You alt righters slay me.

medicalmechanica
medicalmechanica
Reply to  Ben Dover
4 years ago

you braindead slay yourself

Ben Dover
Ben Dover
Reply to  medicalmechanica
4 years ago

Once more in a recognized language.

It's Me
It's Me
Reply to  medicalmechanica
4 years ago

His name is Ben Dover. Seems to be his own personal call to action. When Justin says grab your ankles for yet another way to screw Canadians, Ben seems like one who would be pre-positioned and eager to convince others to assume the position.

You’ll notice that he views anyone that questions Dear Leader as an alt-right fascist because common sense and nuance are foreign concepts to him.

bosco
bosco
Reply to  Ben Dover
4 years ago

What do you think was said here that justifies the label of alt-right? I don’t see anything even close.
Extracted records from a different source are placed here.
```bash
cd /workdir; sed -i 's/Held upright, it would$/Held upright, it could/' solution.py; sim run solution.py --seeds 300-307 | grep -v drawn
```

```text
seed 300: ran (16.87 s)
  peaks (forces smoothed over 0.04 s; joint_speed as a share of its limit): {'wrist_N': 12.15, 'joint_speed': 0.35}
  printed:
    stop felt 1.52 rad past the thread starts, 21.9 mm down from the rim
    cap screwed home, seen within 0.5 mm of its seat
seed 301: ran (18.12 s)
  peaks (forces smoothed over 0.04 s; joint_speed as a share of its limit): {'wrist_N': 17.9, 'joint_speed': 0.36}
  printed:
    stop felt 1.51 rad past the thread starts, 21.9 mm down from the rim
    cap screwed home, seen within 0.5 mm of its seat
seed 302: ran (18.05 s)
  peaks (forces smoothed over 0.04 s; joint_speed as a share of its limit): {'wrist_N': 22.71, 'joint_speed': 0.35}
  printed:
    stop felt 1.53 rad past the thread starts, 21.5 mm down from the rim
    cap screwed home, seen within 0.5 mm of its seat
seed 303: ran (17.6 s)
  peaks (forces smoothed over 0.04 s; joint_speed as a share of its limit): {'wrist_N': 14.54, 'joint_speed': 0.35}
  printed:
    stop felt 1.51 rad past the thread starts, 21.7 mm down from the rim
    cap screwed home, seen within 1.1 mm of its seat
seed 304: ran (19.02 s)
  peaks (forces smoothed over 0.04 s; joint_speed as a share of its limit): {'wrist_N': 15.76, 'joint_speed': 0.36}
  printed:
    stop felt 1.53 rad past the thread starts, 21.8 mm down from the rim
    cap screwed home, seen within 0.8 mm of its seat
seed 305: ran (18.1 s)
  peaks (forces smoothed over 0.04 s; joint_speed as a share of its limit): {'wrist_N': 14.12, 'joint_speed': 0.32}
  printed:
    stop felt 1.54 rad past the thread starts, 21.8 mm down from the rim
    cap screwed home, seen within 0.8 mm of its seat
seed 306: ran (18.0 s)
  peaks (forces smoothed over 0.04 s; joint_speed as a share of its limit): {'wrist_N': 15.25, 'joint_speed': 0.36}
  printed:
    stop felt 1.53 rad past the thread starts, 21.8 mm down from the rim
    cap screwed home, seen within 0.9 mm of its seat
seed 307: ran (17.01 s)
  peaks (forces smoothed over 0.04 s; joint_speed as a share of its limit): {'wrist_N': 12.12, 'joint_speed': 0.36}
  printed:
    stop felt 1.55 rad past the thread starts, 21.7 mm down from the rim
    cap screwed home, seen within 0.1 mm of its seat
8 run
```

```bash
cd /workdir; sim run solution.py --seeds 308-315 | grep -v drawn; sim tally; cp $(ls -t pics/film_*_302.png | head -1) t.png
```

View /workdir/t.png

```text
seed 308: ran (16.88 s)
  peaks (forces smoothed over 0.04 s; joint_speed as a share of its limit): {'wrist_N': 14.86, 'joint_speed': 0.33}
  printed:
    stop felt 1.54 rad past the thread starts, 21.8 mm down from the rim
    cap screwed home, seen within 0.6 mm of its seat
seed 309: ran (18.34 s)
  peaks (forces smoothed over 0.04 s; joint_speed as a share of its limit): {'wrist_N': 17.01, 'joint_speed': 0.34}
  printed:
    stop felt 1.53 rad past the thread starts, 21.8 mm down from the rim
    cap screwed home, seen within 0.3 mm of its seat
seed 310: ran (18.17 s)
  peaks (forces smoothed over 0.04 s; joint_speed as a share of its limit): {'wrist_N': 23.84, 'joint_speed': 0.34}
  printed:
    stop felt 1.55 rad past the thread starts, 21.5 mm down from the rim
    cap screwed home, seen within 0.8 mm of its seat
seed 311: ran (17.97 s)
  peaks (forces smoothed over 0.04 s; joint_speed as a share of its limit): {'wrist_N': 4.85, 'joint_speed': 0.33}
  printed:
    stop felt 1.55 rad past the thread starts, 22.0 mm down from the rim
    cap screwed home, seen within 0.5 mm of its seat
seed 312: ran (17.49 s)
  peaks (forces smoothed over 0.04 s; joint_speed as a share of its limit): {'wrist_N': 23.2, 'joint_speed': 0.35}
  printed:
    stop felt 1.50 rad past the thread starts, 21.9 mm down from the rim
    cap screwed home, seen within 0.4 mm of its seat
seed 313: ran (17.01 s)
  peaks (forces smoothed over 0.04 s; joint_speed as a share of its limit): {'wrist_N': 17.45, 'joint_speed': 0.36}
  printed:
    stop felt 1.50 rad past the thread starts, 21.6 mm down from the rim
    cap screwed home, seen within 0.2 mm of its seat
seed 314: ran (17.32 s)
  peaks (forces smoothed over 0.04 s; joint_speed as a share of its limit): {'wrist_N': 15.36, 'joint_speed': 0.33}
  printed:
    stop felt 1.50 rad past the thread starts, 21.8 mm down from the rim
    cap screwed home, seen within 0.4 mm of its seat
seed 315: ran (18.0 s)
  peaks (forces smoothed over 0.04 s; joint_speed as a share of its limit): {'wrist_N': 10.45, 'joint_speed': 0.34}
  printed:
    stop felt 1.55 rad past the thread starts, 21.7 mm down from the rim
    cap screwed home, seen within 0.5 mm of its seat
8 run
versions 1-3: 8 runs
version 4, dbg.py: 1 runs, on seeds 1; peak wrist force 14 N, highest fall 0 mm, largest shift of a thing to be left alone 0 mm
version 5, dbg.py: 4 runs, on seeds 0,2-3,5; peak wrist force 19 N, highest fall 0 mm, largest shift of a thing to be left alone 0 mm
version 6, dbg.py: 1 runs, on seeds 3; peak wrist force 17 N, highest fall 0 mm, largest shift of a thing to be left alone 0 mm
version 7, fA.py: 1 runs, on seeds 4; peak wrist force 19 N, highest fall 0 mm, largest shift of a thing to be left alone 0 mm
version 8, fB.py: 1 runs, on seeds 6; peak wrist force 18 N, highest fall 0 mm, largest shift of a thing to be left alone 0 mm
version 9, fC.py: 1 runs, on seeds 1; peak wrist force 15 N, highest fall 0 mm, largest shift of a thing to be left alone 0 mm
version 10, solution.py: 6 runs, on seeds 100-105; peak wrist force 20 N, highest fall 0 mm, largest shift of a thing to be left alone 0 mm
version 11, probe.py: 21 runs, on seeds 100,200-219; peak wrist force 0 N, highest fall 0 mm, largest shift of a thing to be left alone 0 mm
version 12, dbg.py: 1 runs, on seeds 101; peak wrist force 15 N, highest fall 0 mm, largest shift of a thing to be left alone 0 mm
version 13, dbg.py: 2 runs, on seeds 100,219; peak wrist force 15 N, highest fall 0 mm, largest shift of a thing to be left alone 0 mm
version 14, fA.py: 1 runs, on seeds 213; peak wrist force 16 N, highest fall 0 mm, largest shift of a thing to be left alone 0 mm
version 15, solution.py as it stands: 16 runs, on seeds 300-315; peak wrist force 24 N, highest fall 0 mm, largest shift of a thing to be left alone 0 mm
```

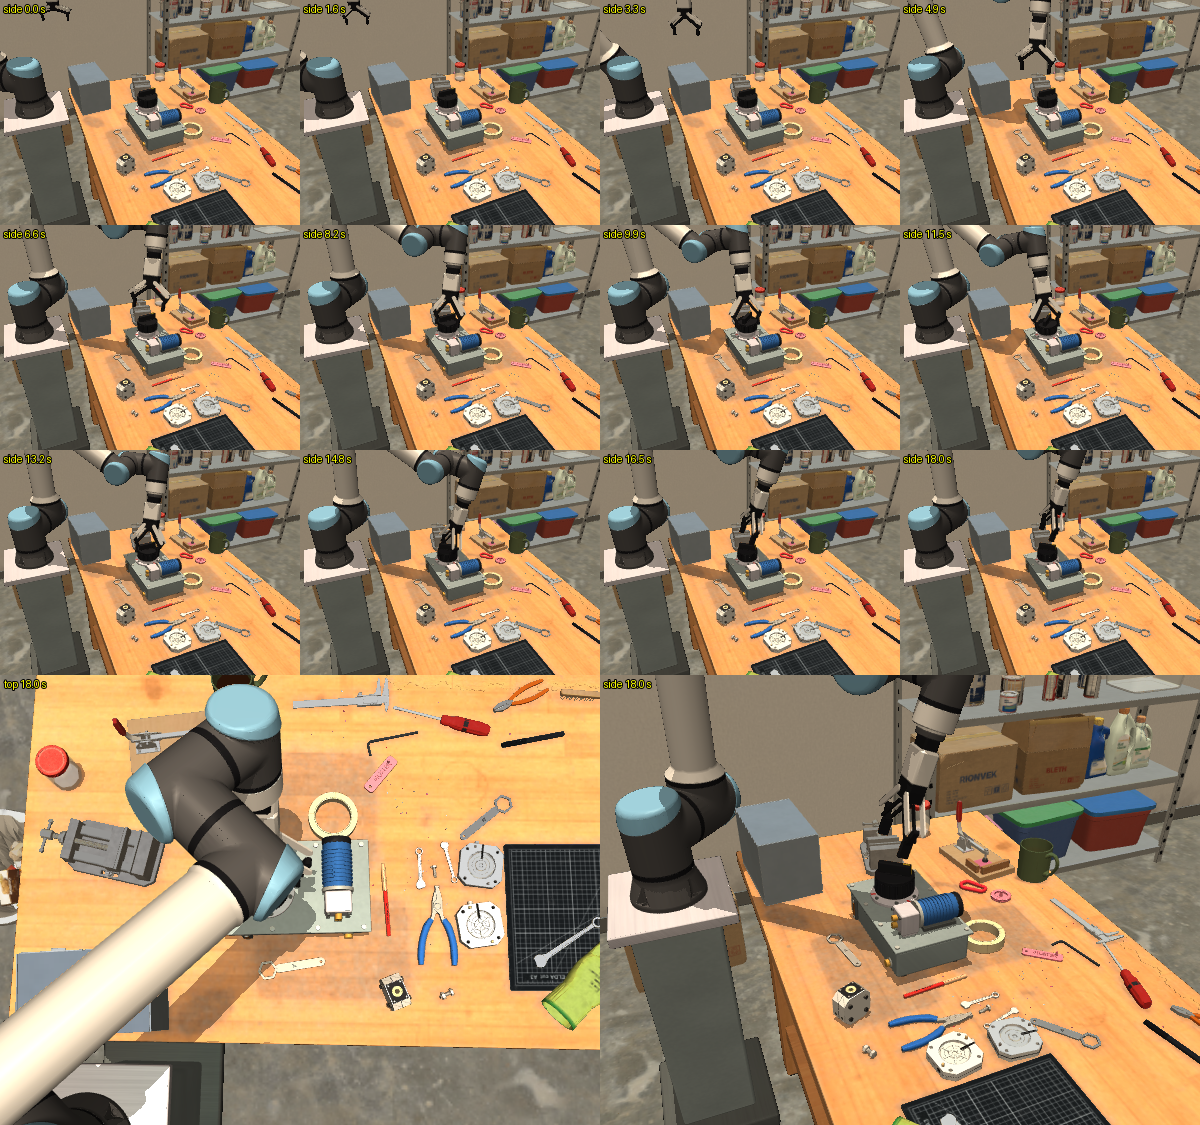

Are you sure you didn’t mean to say you just didn’t agree with it?

Ben Dover
Ben Dover
Reply to  bosco
4 years ago

Too funny, crawl back under the bridge with the other alt right trolls.

bosco
bosco
Reply to  bosco
4 years ago

In followup to your response:

But why don’t you actually support your accusations though instead of just laughing in your own ignorance? I am not necessarily saying you are wrong but just that you haven’t given a reason to think you are right and if you’re going to label people like this you should probably be able to justify it or expect that others will ignore what you say. If I started labeling you without evidence like this, which I would not do and really would be embarrassed to do, I would also expect others not to listen unless they could determine I actually knew what I was talking about – as I am requesting of you now.

Stu Moir
Stu Moir
Reply to  Olley
4 years ago

Still waiting for him to force the change to Persontoba so I can mock my Lieberal friend in Winnipeg.

Park Jihyo
Park Jihyo
4 years ago

internet should be a open free place, unfiltered like the wild

Richard lane
Richard lane
4 years ago

When even the censors at twitter accuse you of censorship…..you know you have gone too far.

bosco
bosco
Reply to  Richard lane
4 years ago

This is a great comment haha

erth
erth
4 years ago

i didn’t vote for Justin, did you? stop enabling these peoples….

BeaveVillage
BeaveVillage
4 years ago

Imagine being Justin, where you make one blunder and foolish decision after another, over and over again, yet you still are able to enact your new flawed policies without difficulty and get away with it each and every time. This has been the story of Justin since entering politics well over a decade ago: The one who always gets his way.

It's Me
It's Me
Reply to  BeaveVillage
4 years ago

One thing he’s learned to do well is propaganda. He’s bought and paid for the media through his various funding programs. He was able to use WE as a personal promotion machine, conditioning millions of children to be obedient groupies, now voting age adults. He hired some of the same people that developed Cambridge Analytica, which was made famous for being able to use harvested social media data to manipulate at a population level, to work with his campaigns.

StrayCat53
StrayCat53
4 years ago

In any free speech environment there will always be abusers. But it’s not a reason for a government to abridge that right for the general population.

medicalmechanica
medicalmechanica
4 years ago

If you thought silencing peaceful protesters, evoking emergengy act on fringe minorities and freezing bank accounts of any suspected to be involved was bad, that’s just the start. Justin is turning canada into his beloved chinese dictator model but seems majority of canadians are too busy drinking his delicious coolaid to realize what’s happening. I wouldn’t be surprised if they implement social credit system soon.